Rep. Tom Price, chairman of the House Republican Policy Committee, said, "The Strategic Petroleum Reserve was created to offer relief should there be a temporary disruption in the supply of crude oil, like a devastating hurricane or a blockade of oil imports. It was not intended to be a tool to manipulate the market or provide political relief.

"The rise in gas prices is not merely the consequence of some temporary disruption and will therefore not be solved by some short-term fix," he added. "It is a problem that requires an all-of-the-above energy strategy and one that should begin immediately."

Sen. Lisa Murkowski, R-Alaska, said, "The SPR is our nation's insurance policy against serious disruptions in oil supply. It is not a political lever to be pulled when rising prices at the gas pump demonstrate our lack of a coherent energy policy."

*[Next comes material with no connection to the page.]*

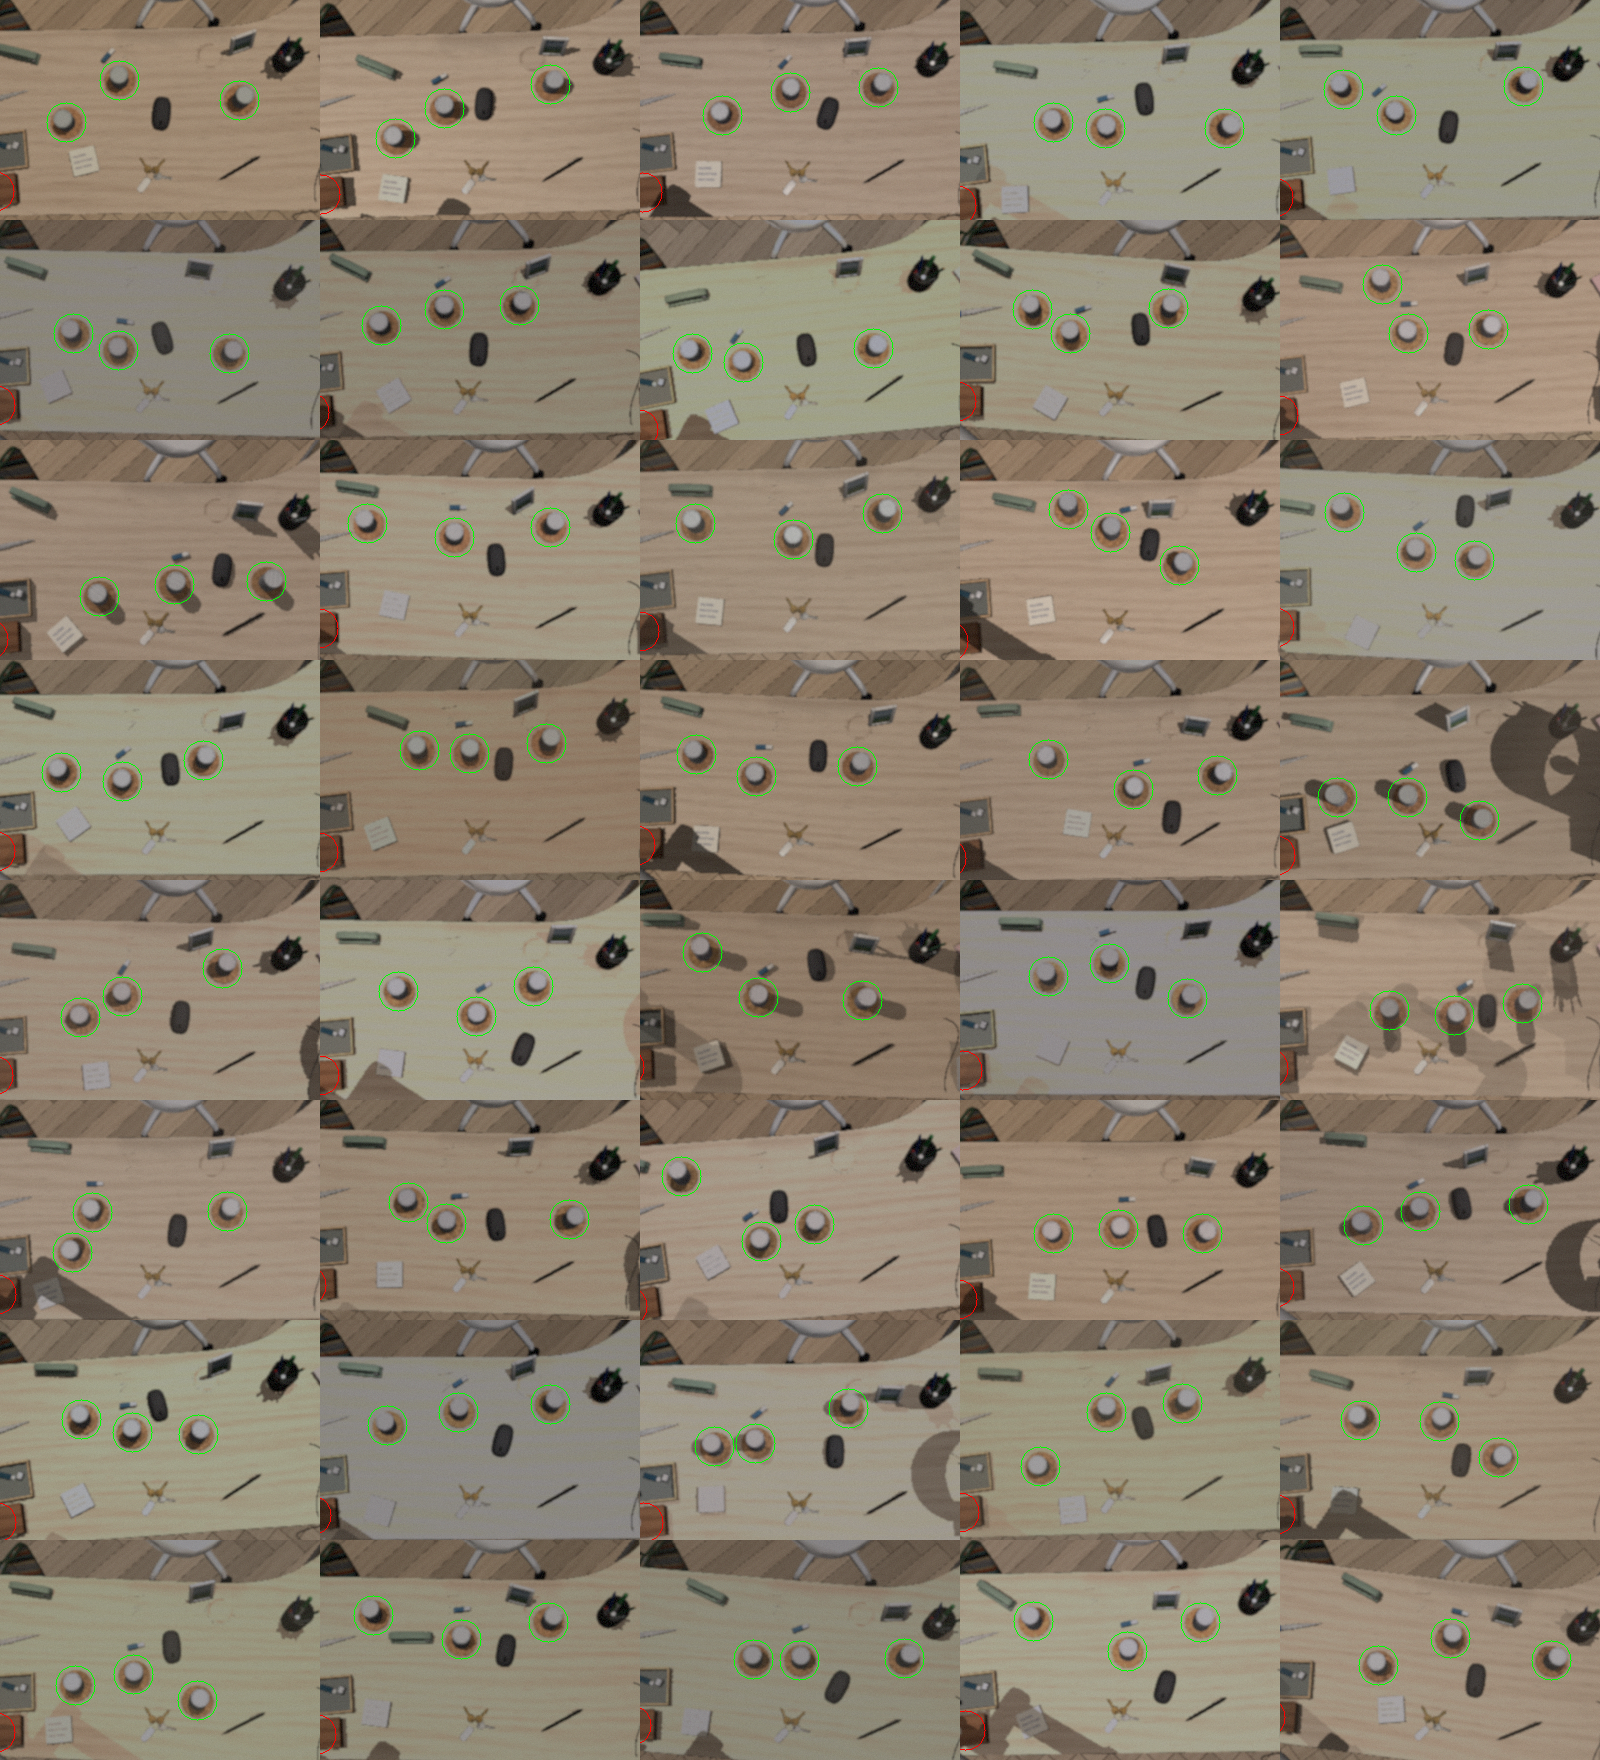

"Right now, we do not face a supply crisis, but we could very well in the near future if unrest in North Africa and the Middle East spreads to other OPEC nations," she added. "If we empty our strategic reserves now, and then face an actual shortage, we will literally have nowhere to turn."

Created in 1975 in the wake of the oil crises, the Strategic Petroleum Reserve emergency supply has been tapped by the federal government to stabilize prices only two times – during the Persian Gulf War in 1991 and after Hurricane Katrina in 2005. The reserve contains 727 million barrels of oil.

Jon Hofmeister, former president of Shell USA, told Fox News that Americans are paying the price for progress.

"What's driving prices higher, starting last August, is a return to economic growth, particularly in Asia," he said.

The last time oil prices spiked in 2008, the global recession brought them down. But before that happened, then candidate Barack Obama expressed support for tapping the reserve.

"We should sell 70 million barrels of oil from our Strategic Petroleum Reserve for less expensive crude," he said.

Experts blamed the 2008 increase on a slowdown in oil production. Some lawmakers say the administration's response to the Deepwater Horizon oil spill in the Gulf of Mexico last year is heading the U.S. in the same direction. Just one deepwater rig is back in service.

Gulf state lawmakers say the permitting agency should cut the red tape.

"The last thing we want them to do is take the time they don't have, the resources they don't have to review every lease to see whether it should be extended or not," Sen. Landrieu said.

The White House says several dozen shallow water rigs are back in service and the loss of deepwater production isn't hurting the U.S.

"Domestic oil production last year rose to its highest level since 2003," Carney said.

Carney says the president's sticking by his demand that in order to get a permit, deepwater drillers prove they can contain a spill like last year's which became the worst in history because BP could not.

Fox News’ Wendell Goler contributed to this report.